Blinken can break from the past 70 years by learning from them. U.S. diplomats are constantly rotating, and diversity is treated often as just one more item on a long agenda. To address this problem, Blinken should work with Congress to establish and fully fund a chief diversity officer. This position should report directly to the secretary and be given a dedicated operational budget and full staff who are centered on action and taking the shortest route through the various processes that spring up. Such a step would minimize the ability of others to block change even when change may threaten perceived perks of the job.

Blinken and his team must also prioritize transparency. The department’s bureaucracy, with its ability to hide behind processes, thrives in secrecy. One way to model better behavior among predominantly white officers who either abuse or permit abuse toward Black officers would be for the department to annul all nondisclosure agreements from settlements reached with victims of discrimination, so that victims are permitted to speak to the public about what they witnessed. The State Department should also consider publishing all 70 years’ worth of assessments—internal and external—on diversity and discrimination in a publicly accessible location. Such transparency would make it harder for the bureaucracy to avoid change.
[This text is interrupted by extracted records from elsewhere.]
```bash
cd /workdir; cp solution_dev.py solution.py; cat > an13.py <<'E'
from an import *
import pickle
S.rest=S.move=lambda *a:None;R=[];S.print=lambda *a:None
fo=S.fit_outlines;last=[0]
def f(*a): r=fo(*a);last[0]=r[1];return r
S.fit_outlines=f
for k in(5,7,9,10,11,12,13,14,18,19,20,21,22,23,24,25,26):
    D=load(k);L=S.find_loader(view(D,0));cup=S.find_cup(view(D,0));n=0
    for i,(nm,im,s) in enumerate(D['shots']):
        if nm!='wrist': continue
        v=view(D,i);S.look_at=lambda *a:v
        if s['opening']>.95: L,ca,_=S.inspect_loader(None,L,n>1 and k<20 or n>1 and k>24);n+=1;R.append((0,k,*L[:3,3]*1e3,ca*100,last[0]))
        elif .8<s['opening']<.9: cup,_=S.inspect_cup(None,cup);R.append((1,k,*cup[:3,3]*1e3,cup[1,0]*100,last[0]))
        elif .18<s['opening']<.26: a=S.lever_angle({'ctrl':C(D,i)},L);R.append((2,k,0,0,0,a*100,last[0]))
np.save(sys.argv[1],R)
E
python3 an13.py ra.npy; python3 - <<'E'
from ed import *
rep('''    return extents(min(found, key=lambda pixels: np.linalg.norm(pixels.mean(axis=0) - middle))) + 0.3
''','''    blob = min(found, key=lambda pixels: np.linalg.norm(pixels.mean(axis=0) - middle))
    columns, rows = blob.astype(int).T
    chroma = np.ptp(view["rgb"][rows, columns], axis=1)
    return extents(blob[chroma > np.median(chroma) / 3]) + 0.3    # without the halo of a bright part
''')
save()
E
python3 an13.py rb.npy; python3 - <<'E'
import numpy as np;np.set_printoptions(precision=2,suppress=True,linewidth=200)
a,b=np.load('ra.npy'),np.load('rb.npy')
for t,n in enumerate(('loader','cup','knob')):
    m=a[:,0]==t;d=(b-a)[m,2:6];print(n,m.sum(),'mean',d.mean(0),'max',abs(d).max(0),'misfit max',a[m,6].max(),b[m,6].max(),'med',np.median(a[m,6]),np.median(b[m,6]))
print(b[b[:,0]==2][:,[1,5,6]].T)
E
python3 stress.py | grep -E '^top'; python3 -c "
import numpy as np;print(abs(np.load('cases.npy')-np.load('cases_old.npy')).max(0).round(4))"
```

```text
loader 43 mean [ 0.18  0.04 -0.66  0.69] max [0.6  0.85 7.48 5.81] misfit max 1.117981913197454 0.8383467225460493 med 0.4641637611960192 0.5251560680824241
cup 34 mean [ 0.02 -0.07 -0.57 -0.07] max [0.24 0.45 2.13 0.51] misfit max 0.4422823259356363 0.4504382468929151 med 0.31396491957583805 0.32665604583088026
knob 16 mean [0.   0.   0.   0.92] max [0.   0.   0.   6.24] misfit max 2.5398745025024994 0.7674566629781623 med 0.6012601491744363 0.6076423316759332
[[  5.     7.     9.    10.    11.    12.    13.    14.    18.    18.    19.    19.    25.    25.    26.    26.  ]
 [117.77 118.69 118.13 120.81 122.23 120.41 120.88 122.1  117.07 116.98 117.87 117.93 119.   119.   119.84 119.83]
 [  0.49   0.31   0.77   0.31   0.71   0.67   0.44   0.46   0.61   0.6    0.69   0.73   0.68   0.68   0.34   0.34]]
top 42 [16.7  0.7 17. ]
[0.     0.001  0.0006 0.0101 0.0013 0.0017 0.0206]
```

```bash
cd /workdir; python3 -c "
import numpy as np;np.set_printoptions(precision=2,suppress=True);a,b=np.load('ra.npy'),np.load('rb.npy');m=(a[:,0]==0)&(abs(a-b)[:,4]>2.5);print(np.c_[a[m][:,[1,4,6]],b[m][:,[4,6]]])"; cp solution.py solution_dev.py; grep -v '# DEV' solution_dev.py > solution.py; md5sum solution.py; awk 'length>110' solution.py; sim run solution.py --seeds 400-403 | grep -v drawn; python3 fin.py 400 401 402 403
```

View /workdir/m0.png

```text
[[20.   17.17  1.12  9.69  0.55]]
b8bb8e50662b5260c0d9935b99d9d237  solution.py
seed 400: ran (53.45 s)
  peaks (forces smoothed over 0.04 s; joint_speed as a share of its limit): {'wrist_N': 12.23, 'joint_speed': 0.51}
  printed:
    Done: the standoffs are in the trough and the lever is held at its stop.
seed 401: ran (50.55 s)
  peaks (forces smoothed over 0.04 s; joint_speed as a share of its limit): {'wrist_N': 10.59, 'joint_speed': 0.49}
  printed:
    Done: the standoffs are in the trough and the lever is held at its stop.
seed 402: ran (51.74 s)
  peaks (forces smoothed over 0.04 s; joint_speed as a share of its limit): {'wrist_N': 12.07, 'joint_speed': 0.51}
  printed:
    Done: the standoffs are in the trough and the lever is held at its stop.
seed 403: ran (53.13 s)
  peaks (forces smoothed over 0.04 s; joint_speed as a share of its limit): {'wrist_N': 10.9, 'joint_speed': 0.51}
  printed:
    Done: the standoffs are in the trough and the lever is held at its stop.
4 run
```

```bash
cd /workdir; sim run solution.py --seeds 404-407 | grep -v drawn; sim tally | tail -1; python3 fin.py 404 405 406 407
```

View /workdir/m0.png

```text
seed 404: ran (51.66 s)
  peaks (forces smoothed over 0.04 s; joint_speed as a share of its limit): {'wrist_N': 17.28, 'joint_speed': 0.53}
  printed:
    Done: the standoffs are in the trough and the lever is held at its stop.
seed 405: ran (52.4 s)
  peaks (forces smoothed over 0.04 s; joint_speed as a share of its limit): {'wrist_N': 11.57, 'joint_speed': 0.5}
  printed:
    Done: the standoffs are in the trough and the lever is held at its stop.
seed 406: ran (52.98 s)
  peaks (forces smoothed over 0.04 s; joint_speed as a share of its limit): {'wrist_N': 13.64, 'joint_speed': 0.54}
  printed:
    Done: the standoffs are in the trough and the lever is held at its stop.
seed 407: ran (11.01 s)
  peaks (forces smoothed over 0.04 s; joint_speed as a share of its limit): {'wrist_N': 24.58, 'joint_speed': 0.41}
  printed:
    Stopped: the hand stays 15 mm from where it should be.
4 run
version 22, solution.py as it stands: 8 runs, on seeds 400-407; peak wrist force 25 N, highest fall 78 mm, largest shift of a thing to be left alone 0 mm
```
In 1948, Charles S. Johnson, a professor at historically Black Fisk University, said “race, in short, is more than a domestic issue. It has become the scale on which democracy is being weighed.” That should be a measure of the State Department as well. Racial equality cannot be viewed as a threat to jobs, nor can it be viewed as an ancillary issue to be handled via task force or committee. It is very much a part of the fabric of the United States’ foreign policy and who it is as a nation. What past failures and successes show is that only those within State—not Congress, the president, nor outside groups—will save the State Department. But they need to decide to do it.